A spokesperson for Airlines for America, an advocacy group representing major U.S. air carriers that has fought to kill the transparency law, told NBC News that “this provision would provide clarity on the actual cost of a ticket versus the numerous government taxes and fees that are added.”

“The American people deserve transparency, and the government should not be able to hide its mandated fees as the base cost of airfare,” a spokesperson for the group said in a statement.

But the sellers of airline tickets, such as TripAdvisor, Expedia and Booking.com, are on the other side of the debate.

“You can’t comparison shop on the checkout page,” said Laura Chadwick, president and CEO of the Travel Technology Association, which represents the online sellers. “It’s essential to put that information up front, the first place where consumers see the airfare.”

People hate this shit. If they manage to pass it in the House, the Democrats should make a whole campaign out of it. It’s just too dumb for words.

Solidarity!

SAG-AFTRA and the WGA’s strike is happening in LA and NY and it does my heart good to see that all the showbiz unions are showing solidarity on the picket lines today.
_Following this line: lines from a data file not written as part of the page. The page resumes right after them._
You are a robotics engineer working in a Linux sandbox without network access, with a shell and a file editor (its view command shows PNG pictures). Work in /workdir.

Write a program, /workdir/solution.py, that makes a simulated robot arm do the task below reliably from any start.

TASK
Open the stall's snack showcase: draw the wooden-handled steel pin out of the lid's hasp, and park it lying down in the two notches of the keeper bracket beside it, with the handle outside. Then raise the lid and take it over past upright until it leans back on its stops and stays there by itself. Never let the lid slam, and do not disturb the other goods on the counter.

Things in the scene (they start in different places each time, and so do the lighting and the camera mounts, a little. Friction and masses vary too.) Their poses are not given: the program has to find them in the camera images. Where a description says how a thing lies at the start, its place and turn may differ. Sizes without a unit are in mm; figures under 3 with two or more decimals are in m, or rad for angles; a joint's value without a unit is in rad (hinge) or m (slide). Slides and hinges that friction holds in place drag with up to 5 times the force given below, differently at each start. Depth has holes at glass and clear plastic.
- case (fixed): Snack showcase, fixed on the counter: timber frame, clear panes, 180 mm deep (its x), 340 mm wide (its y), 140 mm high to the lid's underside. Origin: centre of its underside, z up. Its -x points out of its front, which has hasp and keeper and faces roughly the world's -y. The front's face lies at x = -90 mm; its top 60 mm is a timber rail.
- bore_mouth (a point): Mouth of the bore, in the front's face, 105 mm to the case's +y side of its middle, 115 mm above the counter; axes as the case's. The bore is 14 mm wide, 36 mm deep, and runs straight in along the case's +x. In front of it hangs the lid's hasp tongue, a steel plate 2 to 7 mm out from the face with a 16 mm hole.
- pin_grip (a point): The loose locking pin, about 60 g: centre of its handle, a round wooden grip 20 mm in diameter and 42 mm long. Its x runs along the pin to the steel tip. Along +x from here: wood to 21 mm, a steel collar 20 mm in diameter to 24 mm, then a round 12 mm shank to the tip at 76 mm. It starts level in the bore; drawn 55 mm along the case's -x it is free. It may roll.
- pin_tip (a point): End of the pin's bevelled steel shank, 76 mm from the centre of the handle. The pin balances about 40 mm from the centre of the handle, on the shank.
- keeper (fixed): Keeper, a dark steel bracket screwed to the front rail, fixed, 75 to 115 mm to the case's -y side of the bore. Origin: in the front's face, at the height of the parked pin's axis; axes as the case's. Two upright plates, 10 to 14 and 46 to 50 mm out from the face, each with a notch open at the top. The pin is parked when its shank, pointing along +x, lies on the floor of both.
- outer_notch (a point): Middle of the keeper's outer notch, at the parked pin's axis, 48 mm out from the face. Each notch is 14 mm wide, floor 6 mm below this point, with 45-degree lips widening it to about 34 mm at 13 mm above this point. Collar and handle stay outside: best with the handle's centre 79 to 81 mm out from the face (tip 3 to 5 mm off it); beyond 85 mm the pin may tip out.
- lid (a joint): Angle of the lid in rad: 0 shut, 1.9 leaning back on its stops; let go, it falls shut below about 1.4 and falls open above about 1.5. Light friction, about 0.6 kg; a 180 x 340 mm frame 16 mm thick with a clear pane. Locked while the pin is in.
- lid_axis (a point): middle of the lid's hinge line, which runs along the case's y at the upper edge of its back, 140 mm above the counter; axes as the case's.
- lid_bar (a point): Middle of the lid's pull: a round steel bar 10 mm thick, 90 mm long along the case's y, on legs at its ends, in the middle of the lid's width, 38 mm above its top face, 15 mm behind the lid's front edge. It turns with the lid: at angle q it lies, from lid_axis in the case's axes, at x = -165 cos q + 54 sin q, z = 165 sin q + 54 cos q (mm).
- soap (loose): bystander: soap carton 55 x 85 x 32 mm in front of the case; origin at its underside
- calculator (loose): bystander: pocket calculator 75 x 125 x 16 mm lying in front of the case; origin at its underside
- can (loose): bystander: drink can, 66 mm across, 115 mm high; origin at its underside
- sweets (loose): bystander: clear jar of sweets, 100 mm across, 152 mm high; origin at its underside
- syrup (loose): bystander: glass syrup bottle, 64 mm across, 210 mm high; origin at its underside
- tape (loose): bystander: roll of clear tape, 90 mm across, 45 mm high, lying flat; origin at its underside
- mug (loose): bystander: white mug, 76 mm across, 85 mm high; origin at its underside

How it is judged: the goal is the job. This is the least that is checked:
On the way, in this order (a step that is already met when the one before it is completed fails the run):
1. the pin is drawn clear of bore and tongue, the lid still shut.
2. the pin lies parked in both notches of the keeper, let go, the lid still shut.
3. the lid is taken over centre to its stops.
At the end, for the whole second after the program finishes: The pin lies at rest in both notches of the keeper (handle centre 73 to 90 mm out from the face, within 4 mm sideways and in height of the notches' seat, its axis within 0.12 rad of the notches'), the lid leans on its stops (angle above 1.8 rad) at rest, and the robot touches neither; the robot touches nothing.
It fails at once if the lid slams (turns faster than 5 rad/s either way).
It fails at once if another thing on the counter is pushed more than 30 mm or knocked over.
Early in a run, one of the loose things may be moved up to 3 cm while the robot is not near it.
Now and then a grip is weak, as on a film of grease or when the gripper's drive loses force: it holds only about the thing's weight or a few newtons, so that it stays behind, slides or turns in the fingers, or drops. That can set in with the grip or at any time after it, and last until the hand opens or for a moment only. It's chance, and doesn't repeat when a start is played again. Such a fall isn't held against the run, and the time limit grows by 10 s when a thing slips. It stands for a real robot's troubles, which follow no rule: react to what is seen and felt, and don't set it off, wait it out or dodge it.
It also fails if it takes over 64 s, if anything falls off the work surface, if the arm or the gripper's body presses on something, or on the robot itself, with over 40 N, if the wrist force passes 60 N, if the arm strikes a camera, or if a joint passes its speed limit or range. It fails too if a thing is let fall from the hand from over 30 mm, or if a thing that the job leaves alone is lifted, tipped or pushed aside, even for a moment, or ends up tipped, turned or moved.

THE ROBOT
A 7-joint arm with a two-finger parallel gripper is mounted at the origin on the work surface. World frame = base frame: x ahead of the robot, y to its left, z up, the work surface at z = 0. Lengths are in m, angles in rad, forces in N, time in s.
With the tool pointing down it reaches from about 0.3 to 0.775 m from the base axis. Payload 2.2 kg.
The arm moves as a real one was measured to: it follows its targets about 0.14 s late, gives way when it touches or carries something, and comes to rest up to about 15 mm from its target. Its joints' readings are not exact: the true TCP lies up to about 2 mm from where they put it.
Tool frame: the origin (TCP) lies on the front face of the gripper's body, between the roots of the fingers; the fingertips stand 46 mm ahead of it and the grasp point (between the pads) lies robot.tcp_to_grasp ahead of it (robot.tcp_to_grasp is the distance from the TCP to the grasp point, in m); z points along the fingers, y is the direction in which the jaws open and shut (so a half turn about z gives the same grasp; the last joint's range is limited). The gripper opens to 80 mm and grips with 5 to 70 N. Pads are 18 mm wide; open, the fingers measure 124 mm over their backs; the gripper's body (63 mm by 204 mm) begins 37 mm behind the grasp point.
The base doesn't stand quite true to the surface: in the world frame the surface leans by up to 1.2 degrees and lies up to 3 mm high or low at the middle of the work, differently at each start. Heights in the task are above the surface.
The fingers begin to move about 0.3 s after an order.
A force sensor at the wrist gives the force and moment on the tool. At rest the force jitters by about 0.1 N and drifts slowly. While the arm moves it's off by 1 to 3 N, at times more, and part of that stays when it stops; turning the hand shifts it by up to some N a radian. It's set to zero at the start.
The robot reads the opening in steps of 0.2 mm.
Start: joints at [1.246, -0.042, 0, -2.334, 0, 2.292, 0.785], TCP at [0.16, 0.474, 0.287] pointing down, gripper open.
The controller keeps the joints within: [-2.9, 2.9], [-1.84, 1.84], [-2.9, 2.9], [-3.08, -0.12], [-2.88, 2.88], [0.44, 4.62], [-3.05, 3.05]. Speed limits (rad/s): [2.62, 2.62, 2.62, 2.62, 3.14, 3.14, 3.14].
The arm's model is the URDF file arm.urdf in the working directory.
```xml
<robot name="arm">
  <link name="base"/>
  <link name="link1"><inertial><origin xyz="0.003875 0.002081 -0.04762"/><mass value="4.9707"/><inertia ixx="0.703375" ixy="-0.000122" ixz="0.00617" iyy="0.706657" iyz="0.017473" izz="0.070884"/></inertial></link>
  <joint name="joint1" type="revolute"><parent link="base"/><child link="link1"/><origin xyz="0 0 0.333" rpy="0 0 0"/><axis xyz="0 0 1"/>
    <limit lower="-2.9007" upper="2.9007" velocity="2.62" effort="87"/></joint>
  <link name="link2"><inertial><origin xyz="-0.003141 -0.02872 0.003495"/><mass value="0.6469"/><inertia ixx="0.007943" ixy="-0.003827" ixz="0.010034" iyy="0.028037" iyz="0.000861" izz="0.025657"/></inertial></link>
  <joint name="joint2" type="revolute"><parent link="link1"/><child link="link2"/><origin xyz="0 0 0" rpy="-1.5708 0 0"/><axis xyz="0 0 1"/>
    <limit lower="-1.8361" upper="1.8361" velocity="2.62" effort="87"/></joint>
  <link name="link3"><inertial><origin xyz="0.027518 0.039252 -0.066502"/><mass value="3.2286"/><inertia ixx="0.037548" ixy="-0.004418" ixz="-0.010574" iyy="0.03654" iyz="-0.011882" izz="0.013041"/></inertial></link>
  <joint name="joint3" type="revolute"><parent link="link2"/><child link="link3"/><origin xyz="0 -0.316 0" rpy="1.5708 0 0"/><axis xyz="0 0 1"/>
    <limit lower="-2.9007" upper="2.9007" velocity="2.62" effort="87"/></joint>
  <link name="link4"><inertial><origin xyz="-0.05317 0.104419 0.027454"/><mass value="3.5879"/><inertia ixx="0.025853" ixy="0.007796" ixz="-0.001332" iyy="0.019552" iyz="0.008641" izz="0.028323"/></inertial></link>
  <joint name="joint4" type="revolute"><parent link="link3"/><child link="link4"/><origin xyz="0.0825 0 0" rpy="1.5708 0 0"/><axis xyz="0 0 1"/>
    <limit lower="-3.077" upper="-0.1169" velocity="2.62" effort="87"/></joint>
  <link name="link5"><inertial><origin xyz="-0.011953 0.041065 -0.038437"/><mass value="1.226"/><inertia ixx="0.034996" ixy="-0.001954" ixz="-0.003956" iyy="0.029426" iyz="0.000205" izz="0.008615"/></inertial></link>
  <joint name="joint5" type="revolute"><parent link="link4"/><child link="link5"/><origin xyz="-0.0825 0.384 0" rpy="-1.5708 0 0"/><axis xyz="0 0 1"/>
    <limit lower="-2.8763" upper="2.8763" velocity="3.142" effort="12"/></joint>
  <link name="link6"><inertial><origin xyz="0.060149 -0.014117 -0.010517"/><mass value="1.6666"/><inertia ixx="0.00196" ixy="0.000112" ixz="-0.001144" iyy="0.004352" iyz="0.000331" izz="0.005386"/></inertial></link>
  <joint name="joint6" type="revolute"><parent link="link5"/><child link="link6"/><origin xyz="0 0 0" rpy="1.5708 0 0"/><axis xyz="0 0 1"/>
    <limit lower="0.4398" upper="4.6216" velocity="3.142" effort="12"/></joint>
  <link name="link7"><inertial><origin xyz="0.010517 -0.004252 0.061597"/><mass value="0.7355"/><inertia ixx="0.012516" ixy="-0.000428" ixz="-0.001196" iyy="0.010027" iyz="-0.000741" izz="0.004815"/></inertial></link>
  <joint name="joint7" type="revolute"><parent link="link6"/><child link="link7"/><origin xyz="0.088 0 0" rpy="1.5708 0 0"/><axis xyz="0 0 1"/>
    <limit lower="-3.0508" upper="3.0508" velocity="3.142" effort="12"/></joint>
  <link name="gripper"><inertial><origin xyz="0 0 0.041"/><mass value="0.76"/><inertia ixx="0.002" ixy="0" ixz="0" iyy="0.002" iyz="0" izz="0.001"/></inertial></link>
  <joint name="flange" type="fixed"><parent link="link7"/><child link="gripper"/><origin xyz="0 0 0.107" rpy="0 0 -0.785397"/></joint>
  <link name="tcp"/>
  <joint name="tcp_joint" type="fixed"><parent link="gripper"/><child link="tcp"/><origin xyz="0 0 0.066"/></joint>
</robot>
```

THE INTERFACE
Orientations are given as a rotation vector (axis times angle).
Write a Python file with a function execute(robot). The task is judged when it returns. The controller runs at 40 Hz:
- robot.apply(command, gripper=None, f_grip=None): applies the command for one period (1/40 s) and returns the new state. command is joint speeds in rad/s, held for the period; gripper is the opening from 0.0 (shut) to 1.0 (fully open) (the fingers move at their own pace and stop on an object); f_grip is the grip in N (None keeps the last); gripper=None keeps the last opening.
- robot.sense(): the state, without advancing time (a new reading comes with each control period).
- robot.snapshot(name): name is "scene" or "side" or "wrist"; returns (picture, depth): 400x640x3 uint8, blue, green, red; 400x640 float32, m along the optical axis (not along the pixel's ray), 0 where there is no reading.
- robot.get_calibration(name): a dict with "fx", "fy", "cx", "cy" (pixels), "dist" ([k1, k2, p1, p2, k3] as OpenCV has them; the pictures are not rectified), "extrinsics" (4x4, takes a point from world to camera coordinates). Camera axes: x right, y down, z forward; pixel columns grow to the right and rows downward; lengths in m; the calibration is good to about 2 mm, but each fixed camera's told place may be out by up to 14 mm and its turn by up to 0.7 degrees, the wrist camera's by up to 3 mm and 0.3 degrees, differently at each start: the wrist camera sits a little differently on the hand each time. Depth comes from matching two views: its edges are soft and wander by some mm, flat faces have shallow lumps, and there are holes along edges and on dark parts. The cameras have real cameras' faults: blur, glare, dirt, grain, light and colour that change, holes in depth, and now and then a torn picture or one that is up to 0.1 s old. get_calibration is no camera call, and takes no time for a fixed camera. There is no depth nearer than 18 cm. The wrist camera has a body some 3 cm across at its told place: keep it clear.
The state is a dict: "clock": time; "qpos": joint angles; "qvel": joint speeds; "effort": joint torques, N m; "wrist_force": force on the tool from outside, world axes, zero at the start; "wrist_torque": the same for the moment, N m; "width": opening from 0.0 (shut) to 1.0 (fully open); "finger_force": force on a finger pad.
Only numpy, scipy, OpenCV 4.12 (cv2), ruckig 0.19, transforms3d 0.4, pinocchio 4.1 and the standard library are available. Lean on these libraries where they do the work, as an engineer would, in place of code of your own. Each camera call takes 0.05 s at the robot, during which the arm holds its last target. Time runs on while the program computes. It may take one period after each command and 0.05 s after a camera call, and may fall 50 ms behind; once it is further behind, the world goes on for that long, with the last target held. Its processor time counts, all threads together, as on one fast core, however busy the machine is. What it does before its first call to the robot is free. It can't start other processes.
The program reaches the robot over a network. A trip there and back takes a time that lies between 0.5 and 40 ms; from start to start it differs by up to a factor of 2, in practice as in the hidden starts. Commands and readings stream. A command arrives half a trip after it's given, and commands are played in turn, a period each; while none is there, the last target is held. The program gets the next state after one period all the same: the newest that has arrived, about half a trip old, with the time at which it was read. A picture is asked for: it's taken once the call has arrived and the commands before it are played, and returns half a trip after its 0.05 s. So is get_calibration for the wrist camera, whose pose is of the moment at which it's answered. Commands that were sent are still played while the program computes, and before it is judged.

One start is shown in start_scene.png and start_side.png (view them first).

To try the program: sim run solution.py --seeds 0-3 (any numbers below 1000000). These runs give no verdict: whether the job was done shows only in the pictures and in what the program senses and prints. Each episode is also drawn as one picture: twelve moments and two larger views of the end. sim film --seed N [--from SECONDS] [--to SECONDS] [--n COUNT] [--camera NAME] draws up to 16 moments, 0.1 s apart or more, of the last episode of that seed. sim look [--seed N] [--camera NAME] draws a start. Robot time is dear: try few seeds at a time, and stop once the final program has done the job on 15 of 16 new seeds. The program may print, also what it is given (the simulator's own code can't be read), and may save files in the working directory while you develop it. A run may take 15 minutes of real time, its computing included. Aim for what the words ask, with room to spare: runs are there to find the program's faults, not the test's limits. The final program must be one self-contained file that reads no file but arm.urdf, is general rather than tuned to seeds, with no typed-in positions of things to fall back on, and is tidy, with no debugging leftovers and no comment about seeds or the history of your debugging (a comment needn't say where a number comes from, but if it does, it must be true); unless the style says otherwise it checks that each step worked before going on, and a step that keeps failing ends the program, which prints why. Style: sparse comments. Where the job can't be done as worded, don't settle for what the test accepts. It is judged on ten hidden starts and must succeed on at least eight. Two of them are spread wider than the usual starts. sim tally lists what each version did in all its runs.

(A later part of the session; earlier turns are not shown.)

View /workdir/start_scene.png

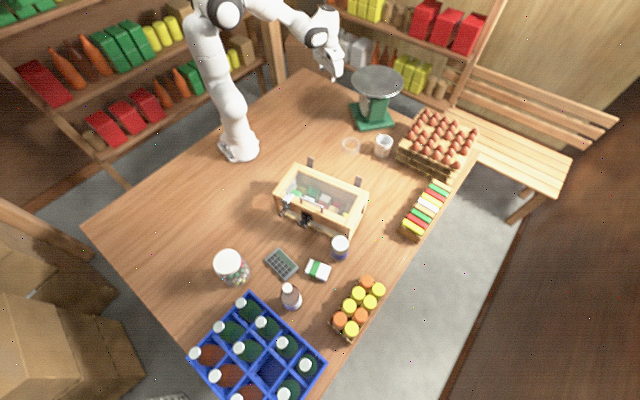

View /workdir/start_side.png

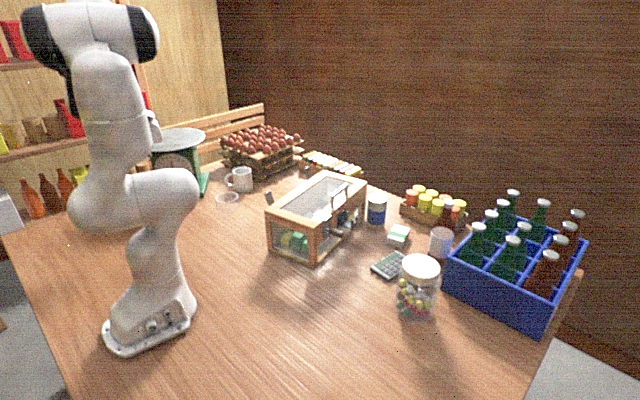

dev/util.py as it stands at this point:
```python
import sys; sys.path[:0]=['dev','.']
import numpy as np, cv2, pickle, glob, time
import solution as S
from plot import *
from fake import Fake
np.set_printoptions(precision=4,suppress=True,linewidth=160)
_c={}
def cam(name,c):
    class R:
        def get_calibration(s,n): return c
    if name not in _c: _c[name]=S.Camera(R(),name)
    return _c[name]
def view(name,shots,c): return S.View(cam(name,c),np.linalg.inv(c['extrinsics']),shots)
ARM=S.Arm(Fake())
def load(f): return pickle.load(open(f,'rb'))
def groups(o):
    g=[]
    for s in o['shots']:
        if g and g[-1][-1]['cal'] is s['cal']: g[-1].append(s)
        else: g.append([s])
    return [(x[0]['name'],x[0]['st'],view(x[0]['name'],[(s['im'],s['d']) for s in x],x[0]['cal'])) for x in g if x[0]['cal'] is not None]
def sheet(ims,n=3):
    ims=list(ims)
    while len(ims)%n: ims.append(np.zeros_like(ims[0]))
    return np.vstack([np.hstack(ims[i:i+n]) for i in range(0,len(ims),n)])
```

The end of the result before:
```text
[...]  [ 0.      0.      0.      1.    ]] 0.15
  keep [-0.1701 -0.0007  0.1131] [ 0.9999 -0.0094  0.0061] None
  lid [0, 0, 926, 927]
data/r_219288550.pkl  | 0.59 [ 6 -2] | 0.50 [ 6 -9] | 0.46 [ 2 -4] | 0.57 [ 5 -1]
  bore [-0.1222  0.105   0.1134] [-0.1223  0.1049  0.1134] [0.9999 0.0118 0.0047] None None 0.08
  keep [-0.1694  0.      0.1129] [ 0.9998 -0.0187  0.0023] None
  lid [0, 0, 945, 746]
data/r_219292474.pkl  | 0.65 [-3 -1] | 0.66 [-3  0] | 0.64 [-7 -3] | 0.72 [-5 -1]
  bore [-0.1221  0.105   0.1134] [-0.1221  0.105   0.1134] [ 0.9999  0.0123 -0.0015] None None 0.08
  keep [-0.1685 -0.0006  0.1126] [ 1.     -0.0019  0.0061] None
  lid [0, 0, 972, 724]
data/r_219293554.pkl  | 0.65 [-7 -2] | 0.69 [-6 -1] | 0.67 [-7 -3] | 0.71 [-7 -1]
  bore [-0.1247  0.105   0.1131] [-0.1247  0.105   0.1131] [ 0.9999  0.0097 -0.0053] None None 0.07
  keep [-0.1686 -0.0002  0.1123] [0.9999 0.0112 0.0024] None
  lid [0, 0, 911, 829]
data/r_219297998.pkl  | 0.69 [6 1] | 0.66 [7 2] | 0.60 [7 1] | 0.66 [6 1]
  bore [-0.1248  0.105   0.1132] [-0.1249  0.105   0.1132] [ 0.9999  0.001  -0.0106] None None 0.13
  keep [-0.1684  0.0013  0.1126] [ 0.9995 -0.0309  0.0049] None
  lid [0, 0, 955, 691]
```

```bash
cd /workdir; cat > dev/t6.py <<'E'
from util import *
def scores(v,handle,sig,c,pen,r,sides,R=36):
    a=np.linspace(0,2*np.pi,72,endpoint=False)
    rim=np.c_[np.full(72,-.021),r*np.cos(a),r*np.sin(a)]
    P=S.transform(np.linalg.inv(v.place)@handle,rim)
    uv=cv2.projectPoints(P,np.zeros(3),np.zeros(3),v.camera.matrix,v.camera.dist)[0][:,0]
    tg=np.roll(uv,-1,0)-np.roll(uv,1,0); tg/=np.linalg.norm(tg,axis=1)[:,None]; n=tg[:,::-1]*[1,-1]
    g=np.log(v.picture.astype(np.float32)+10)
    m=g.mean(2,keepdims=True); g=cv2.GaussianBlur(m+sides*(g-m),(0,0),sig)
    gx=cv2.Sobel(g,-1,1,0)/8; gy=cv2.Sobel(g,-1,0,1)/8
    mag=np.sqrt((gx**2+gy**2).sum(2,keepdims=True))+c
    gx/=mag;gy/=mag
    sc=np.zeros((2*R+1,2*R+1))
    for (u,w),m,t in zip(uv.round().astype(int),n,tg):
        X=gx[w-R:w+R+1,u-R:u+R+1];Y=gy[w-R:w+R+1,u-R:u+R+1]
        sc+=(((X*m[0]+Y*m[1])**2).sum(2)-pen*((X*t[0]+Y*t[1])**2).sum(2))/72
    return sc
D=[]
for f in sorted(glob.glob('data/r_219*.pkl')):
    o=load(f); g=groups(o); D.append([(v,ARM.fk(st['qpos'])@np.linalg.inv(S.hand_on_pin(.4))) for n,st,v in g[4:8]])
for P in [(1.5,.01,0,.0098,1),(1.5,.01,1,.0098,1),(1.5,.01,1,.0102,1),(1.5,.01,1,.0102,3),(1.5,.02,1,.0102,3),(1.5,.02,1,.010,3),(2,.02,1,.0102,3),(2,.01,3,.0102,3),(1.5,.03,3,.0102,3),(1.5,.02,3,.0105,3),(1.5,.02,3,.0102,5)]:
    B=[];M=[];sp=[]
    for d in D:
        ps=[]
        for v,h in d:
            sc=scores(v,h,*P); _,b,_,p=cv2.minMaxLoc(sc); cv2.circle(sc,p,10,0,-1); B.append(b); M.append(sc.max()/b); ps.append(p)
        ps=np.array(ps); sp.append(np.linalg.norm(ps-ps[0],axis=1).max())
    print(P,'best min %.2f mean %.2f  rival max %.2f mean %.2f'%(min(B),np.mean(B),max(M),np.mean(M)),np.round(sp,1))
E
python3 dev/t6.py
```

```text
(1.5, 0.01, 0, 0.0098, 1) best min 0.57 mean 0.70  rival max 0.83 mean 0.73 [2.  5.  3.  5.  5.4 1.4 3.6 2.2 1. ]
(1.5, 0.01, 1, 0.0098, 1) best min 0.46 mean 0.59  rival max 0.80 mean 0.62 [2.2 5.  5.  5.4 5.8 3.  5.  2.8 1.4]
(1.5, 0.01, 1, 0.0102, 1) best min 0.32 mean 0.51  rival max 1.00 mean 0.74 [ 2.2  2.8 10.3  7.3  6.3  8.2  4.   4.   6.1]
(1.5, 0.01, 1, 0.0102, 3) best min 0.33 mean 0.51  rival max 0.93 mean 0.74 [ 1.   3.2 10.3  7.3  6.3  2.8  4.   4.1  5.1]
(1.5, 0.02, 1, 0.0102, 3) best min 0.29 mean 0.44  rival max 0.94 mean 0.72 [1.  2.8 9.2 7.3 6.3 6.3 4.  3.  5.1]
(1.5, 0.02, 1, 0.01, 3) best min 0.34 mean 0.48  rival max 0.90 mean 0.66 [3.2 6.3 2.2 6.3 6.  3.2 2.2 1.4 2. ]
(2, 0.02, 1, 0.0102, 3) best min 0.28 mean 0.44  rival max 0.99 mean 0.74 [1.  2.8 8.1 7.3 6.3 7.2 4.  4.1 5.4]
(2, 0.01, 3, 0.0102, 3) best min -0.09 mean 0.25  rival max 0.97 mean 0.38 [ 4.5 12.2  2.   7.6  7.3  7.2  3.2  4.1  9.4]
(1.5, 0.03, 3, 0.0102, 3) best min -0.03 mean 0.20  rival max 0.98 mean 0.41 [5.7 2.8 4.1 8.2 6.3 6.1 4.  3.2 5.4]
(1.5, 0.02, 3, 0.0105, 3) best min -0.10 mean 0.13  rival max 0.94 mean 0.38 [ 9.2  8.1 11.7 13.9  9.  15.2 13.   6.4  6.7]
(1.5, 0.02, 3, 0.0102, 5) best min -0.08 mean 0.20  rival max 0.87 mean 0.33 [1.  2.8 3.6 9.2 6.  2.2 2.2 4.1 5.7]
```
And it’s not just IATSE and the others, it’s also the Teamsters and the Teachers unions picketing with them.

We need more of this. As we await the impending UPS strike which could happen any time now (and severely impact the economy) maybe the Big Money Boyz on Wall Street and the rest of the 1% should take stock and recognize that the pay structure in America’s business is fucked up. In a time of big profits and full employment, workers are going to flex their muscles and it’s long overdue. If business and industry are smart they’ll recognize that they are going to have to share the wealth — these massive CEO salaries are a disgrace.

Everyone knows that the world is changing with new technology and nobody is quite sure where it’s going. But that’s no excuse for these rich assholes to pocket vast sums of money in the meantime while crying poor to the people who produce their product. Workers are getting fed up with that kind of bad faith.

Where’s “Top Gov” when you need him?

Oh Gov. DeSantis? While you are conducting a “war on woke” your state has a serious problem:

In places like California, Louisiana and Florida, insurers are balking at covering problems made worse by the climate crisis.

The problem got worse for the Sunshine State this week, as Farmers Insurance Group served notice it would no longer be in the business of home, auto or umbrella coverage there, per the Orlando Sentinel’s Jeffrey Schweers. This affects 100,000 Florida homeowners.

Ten other companies had already left “in the midst of the state’s relentless insurance crisis, which has caused premiums to skyrocket by 100% or more in some cases. Property owners are bracing for a 40% increase this year,” Schweers reported.

California, at least, is doing everything it can to deal with climate change. Florida politicians insist that it isn’t happening even as their water temperatures are soaring to unprecedented  hot tub-like temperatures! 

The truth is that governors like DeSantis don’t have any answers because they are complicit in convincing their deluded voters that climate change is a woke hoax and no big deal. So he’s ignoring it. But at some point reality is going to bite and with the treatment of its employers, the brain drain, the pushing out of immigrant labor in the agriculture and construction industries, this is going to affect the economic health of the state. (It’s social health is already terminal…)

Maybe the voters in Florida are fine with that. They can blame Hillary or something. But with all the GOP star power in that state you’d think at some point the chickens would come home to roost and notice that things are changing for the worse and nobody cares to do anything about it.